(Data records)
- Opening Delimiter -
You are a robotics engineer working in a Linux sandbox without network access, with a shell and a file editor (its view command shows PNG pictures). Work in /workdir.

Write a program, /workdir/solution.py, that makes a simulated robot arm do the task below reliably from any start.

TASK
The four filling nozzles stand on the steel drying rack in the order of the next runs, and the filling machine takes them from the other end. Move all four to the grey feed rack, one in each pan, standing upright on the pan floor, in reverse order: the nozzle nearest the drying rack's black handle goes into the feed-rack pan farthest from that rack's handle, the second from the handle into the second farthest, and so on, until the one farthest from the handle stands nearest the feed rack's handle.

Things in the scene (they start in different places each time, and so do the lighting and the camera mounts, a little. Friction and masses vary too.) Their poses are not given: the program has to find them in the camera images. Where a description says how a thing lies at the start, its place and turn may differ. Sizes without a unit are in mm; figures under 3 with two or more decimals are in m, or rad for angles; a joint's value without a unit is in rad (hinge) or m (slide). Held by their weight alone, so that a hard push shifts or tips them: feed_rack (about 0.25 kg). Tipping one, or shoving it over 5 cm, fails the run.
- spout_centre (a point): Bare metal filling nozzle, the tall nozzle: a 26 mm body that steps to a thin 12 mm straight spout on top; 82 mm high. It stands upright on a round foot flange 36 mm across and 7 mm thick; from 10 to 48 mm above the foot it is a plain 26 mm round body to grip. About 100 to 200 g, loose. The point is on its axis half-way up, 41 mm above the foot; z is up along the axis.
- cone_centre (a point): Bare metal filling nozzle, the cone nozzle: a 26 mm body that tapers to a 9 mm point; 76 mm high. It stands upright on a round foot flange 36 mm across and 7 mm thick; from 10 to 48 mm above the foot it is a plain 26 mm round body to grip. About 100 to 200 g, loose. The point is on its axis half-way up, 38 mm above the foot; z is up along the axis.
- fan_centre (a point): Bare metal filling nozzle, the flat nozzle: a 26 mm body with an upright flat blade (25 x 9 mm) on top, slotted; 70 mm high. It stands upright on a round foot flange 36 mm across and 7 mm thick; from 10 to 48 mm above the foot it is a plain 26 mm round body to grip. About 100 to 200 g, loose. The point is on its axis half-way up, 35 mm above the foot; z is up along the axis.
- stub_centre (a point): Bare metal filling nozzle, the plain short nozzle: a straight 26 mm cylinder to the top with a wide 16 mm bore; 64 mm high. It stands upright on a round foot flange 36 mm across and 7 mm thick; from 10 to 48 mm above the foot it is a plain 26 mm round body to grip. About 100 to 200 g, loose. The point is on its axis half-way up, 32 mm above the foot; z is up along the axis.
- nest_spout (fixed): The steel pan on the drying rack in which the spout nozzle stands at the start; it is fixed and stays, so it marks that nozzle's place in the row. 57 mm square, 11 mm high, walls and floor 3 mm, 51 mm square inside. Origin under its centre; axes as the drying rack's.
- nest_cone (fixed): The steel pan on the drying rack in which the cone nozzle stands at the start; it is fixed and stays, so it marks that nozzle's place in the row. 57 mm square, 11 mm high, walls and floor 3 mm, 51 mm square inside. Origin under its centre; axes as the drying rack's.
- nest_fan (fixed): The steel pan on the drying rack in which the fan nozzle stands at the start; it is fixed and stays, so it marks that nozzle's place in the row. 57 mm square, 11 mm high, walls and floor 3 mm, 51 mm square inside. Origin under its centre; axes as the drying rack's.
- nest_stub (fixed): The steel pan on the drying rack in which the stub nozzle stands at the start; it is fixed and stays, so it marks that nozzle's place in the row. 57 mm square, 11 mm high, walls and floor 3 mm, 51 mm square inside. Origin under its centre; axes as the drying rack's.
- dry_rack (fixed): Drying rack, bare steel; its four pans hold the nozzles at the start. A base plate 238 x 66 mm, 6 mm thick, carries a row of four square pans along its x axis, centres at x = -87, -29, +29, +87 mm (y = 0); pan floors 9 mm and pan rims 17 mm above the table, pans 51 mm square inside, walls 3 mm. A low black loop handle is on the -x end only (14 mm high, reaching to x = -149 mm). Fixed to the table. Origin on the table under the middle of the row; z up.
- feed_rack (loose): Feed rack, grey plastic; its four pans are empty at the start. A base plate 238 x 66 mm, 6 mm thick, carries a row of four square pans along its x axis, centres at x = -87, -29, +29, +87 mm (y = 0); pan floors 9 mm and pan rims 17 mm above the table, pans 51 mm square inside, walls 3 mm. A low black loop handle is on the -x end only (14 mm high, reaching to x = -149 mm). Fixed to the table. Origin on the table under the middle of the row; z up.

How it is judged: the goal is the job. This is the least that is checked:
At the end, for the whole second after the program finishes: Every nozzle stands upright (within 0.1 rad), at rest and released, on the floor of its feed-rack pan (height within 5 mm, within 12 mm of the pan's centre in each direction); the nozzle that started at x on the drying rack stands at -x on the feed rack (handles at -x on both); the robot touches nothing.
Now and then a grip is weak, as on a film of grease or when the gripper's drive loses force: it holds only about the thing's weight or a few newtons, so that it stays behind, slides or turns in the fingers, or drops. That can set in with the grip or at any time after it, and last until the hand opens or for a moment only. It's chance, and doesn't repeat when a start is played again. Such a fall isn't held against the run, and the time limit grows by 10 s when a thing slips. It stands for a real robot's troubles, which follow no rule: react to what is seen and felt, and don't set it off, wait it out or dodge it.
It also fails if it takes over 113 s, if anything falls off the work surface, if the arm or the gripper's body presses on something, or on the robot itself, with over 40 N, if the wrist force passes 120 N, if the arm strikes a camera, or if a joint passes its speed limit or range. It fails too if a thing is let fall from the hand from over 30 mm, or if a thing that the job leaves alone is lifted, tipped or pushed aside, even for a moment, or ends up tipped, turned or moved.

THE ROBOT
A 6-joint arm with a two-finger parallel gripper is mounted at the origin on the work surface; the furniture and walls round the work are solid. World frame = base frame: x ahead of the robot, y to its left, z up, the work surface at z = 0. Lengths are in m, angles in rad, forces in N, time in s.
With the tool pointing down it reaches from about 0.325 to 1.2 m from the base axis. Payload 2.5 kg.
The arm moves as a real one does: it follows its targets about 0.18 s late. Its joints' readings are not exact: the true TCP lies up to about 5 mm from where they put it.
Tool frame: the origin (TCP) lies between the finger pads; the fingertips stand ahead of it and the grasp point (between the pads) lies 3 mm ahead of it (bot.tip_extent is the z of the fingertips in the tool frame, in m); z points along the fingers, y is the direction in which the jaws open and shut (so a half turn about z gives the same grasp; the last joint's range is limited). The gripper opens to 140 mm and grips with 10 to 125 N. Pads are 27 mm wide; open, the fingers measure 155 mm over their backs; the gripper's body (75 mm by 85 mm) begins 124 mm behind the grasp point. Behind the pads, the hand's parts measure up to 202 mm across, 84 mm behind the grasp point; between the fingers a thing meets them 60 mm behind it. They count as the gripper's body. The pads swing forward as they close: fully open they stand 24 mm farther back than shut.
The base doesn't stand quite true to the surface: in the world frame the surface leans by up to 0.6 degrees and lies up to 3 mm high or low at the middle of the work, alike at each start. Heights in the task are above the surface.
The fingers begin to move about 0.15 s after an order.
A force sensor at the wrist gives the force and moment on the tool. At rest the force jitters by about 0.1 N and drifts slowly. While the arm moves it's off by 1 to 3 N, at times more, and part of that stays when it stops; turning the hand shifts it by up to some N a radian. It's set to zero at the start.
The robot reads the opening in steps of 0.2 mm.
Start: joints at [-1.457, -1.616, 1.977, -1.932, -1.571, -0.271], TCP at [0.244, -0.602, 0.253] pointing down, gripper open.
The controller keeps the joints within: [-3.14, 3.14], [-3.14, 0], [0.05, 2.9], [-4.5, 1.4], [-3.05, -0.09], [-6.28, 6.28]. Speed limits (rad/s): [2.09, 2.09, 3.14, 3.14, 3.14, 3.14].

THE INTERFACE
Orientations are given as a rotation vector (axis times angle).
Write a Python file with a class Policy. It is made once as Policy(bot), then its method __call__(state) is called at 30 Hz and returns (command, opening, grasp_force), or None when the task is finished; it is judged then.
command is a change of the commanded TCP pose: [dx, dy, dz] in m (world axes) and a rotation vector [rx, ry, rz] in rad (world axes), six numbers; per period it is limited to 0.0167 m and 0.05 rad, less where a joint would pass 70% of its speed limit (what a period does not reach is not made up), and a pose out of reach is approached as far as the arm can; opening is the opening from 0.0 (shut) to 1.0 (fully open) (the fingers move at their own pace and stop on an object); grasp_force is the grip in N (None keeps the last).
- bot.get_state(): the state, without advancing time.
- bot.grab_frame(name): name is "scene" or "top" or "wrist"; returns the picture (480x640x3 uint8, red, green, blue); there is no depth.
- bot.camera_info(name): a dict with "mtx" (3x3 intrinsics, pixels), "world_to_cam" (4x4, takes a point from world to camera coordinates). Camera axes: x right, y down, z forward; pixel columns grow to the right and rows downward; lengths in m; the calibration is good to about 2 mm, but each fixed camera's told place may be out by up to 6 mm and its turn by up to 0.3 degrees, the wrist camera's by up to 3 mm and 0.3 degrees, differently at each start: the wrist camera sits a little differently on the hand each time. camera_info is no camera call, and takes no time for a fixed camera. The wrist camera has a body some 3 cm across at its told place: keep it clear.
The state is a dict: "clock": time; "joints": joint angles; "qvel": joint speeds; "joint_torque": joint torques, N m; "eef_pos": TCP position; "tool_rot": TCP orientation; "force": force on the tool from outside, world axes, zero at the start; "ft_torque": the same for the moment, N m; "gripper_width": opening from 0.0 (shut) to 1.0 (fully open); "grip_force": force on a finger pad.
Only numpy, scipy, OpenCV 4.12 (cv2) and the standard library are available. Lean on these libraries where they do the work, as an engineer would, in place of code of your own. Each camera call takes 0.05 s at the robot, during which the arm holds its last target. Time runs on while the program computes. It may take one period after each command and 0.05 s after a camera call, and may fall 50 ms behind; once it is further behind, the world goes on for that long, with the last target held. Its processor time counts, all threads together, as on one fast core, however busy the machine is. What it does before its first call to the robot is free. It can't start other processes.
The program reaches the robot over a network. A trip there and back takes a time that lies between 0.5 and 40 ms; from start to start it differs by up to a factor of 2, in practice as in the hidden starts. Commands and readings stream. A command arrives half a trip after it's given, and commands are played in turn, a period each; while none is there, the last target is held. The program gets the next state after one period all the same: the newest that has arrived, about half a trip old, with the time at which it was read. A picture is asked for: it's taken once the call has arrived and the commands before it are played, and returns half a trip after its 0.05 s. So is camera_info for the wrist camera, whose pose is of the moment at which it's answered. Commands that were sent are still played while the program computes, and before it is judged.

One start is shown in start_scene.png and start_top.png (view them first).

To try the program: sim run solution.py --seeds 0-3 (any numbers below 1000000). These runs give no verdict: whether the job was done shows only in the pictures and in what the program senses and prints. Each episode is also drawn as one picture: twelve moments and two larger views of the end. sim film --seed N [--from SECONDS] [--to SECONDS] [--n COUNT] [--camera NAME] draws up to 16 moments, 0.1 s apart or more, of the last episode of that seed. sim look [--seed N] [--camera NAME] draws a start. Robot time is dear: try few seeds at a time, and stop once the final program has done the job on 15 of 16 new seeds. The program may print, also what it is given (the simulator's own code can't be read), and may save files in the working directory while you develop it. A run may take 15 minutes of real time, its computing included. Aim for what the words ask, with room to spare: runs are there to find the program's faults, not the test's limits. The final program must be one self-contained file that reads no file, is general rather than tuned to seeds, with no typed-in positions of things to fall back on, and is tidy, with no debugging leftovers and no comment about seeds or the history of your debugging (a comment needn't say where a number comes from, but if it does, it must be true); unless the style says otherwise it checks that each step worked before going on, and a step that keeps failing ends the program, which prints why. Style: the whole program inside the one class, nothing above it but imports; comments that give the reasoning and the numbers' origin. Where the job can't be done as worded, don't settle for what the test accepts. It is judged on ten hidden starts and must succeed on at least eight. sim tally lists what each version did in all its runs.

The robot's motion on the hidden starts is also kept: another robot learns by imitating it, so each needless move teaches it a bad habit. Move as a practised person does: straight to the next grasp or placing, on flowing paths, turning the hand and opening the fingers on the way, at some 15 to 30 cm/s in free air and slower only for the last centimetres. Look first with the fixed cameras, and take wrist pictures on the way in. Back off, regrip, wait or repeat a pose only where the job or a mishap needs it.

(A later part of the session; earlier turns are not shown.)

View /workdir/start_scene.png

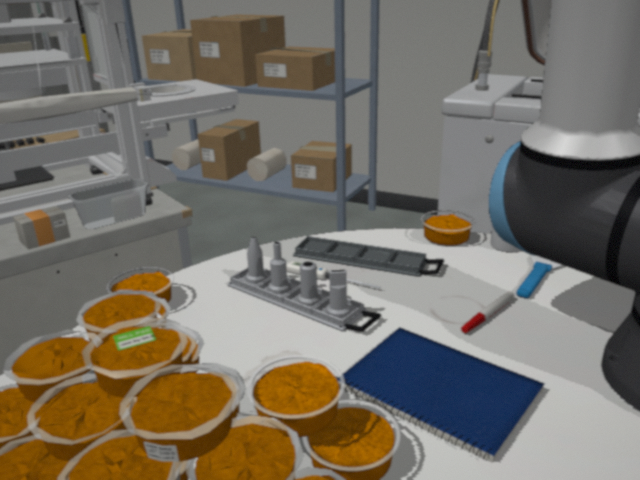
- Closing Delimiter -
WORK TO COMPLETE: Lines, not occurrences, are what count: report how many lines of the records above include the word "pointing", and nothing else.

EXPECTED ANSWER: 2